Question: I was told that I had Cushing’s due to pituitary hyperplasia. What is this?
 
Answer: Pituitary, or corticotroph, hyperplasia has for many years been mentioned as a possible basis of Cushing’s disease (pituitary Cushing’s). The term hyperplasia means an increase in the number of cells, for example corticotroph cells that make ACTH. CRH, the hypothalamic hormone that stimulates the pituitary corticotroph to make and release ACTH, was isolated and sequenced by Dr. Wylie Vale in the early 1980s. That permitted the development of antibodies to CRH and permitted CRH levels to be measured. Within a few years, several patients who had an ectopic tumor that secreted CRH and who had hyperplasia of the pituitary corticotrophs were described. Continuous exposure to elevated CRH levels causes the number of ACTH secreting cells to increase, thus those patients have pituitary hyperplasia causing Cushing’s disease. However, patients with ectopic CRH production are extremely rare and only a few handfuls of patients are known to have this in all the published literature.

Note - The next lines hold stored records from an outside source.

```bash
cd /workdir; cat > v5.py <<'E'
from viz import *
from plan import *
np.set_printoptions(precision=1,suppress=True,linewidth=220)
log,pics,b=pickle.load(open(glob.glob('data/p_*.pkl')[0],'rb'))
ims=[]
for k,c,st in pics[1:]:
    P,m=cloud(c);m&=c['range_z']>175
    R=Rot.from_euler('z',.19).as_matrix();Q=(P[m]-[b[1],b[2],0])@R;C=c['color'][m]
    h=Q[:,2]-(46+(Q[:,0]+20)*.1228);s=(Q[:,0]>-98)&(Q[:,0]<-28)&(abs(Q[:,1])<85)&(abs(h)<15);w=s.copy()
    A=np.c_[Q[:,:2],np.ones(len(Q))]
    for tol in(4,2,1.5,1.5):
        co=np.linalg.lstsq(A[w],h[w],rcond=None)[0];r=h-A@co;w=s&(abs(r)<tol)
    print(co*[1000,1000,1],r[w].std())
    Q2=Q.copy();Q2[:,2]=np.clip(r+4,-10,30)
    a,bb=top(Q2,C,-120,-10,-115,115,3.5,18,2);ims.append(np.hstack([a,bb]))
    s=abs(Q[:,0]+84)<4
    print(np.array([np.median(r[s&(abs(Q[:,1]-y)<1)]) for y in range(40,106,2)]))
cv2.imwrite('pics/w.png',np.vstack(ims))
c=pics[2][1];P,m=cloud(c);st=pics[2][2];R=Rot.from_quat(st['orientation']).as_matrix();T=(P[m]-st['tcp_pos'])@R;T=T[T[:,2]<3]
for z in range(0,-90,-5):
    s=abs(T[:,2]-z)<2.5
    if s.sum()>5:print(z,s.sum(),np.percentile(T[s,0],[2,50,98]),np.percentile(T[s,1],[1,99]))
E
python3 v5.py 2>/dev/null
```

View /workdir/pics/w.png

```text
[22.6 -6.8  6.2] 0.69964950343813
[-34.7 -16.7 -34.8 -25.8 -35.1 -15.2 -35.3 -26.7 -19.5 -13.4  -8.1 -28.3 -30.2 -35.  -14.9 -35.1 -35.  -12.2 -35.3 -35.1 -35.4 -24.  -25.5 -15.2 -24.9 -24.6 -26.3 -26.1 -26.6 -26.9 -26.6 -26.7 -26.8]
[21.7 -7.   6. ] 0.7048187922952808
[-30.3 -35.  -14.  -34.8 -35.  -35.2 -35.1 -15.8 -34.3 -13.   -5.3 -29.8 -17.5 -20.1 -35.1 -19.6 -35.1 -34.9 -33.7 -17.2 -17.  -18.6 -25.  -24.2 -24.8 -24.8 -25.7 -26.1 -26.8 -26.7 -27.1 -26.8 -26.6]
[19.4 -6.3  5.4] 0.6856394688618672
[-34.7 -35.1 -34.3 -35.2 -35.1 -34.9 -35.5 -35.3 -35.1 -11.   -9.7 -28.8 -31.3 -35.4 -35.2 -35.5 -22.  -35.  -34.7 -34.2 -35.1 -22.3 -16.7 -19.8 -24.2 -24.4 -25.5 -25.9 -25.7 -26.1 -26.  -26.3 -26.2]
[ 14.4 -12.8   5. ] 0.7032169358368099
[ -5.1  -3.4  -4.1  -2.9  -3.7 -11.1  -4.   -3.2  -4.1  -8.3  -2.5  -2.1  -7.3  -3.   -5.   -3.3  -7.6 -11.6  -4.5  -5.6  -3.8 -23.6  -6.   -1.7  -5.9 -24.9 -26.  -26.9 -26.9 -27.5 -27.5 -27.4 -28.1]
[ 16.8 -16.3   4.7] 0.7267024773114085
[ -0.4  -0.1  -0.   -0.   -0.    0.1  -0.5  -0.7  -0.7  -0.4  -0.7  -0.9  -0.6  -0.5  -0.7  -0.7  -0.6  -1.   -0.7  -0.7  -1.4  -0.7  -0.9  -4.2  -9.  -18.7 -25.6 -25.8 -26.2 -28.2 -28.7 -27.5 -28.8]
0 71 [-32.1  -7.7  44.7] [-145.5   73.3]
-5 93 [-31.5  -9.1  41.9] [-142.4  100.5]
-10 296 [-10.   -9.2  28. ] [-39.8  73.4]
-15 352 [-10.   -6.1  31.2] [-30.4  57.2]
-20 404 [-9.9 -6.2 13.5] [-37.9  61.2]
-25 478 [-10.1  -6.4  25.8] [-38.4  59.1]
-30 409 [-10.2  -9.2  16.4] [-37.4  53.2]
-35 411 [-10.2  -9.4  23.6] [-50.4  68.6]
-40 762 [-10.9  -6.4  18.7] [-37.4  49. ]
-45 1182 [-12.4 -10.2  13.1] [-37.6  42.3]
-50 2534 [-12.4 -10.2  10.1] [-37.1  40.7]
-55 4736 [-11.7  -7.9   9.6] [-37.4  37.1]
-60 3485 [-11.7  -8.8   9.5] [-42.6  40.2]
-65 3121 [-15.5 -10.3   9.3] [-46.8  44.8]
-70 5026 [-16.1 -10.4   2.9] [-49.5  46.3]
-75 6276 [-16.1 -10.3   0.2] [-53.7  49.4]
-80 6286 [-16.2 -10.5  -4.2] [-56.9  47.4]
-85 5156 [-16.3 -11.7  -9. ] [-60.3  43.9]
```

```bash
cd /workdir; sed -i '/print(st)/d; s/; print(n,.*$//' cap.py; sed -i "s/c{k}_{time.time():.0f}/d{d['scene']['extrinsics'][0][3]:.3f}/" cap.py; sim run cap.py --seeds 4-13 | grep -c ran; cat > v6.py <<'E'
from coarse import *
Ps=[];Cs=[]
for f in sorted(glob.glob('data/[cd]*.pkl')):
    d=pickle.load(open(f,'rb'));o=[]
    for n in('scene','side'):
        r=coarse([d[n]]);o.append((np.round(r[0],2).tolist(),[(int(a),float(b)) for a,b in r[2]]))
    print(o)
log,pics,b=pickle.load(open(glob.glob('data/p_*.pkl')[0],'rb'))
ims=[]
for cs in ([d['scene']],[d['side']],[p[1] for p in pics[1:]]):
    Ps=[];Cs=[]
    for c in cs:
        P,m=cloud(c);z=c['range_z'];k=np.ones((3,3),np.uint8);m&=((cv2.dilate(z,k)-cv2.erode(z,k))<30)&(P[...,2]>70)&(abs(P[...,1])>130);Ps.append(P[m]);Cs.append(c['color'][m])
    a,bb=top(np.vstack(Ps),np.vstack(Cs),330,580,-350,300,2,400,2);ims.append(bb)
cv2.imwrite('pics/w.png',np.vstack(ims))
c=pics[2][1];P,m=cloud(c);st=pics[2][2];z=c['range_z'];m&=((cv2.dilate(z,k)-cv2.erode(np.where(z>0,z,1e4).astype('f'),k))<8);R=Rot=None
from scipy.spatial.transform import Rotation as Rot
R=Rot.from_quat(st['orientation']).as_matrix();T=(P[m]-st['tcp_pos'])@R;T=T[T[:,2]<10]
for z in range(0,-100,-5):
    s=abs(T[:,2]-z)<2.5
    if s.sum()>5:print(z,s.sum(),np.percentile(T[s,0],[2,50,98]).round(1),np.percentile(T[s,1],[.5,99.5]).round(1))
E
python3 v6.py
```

A more common circumstance is that of a patient who has surgery for a diagnosis of Cushing’s disease and no tumor is found, but the normal gland that is biopsied has corticotroph cells that stain positive for ACTH. Since patients with Cushing’s disease do not produce their own ACTH-cortisol for weeks to months after selective removal of an ACTH-producing tumor, it is assumed by many physicians that the normal corticotrophs will not stain for ACTH if the normal gland is sampled during pituitary surgery for Cushing’s disease. Thus, in the presence of this ACTH staining of the normal corticotrophs, the patient may be advised that they have pituitary hyperplasia. However, this is an erroneous diagnosis, as the normal corticotrophs always (that is, ALWAYS) stain positive for ACTH in patients with Cushing’s disease. Thus, if no tumor can be found during surgical exploration of the pituitary in a patient with a diagnosis of Cushing’s disease and a portion of the normal gland is removed, the corticotrophs of the normal gland will stain for ACTH and the patient may be misdiagnosed as having pituitary hyperplasia if their doctors do not know that the normal corticotrophs always show ACTH staining in patients with Cushing’s disease. In an experience of 1300-1400 patients with surgery for Cushing’s disease I have not seen, or known about, a convincing case of pituitary hyperplasia that was not one of these rare instances of ectopic CRH production.

Thus, the only generally accepted basis of corticotroph hyperplasia as the cause of Cushing’s disease today is ectopic CRH production. Today the peripheral blood can be assayed for CRH to test for the presence of this very rare syndrome.